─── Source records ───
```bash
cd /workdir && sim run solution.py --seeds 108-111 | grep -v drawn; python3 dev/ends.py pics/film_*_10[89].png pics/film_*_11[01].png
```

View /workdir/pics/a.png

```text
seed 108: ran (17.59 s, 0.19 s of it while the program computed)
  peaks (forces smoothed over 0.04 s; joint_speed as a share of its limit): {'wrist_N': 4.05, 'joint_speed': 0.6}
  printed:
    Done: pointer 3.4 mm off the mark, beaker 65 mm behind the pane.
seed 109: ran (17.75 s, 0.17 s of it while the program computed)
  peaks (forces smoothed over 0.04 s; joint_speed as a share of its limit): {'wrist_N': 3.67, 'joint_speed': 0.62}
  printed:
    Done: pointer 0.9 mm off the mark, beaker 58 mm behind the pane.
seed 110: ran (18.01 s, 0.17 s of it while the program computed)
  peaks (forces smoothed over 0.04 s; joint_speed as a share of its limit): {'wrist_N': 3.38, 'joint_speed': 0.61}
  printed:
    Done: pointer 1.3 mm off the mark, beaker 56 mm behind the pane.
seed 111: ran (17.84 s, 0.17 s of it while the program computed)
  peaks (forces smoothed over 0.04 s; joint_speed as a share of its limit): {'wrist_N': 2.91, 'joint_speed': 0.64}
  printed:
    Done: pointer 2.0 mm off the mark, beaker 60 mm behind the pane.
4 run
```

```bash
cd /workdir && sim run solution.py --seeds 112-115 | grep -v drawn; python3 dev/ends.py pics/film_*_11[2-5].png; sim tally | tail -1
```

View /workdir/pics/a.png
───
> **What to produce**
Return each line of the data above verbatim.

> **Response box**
```bash
cd /workdir && sim run solution.py --seeds 108-111 | grep -v drawn; python3 dev/ends.py pics/film_*_10[89].png pics/film_*_11[01].png
```

View /workdir/pics/a.png

```text
seed 108: ran (17.59 s, 0.19 s of it while the program computed)
  peaks (forces smoothed over 0.04 s; joint_speed as a share of its limit): {'wrist_N': 4.05, 'joint_speed': 0.6}
  printed:
    Done: pointer 3.4 mm off the mark, beaker 65 mm behind the pane.
seed 109: ran (17.75 s, 0.17 s of it while the program computed)
  peaks (forces smoothed over 0.04 s; joint_speed as a share of its limit): {'wrist_N': 3.67, 'joint_speed': 0.62}
  printed:
    Done: pointer 0.9 mm off the mark, beaker 58 mm behind the pane.
seed 110: ran (18.01 s, 0.17 s of it while the program computed)
  peaks (forces smoothed over 0.04 s; joint_speed as a share of its limit): {'wrist_N': 3.38, 'joint_speed': 0.61}
  printed:
    Done: pointer 1.3 mm off the mark, beaker 56 mm behind the pane.
seed 111: ran (17.84 s, 0.17 s of it while the program computed)
  peaks (forces smoothed over 0.04 s; joint_speed as a share of its limit): {'wrist_N': 2.91, 'joint_speed': 0.64}
  printed:
    Done: pointer 2.0 mm off the mark, beaker 60 mm behind the pane.
4 run
```

```bash
cd /workdir && sim run solution.py --seeds 112-115 | grep -v drawn; python3 dev/ends.py pics/film_*_11[2-5].png; sim tally | tail -1
```

View /workdir/pics/a.png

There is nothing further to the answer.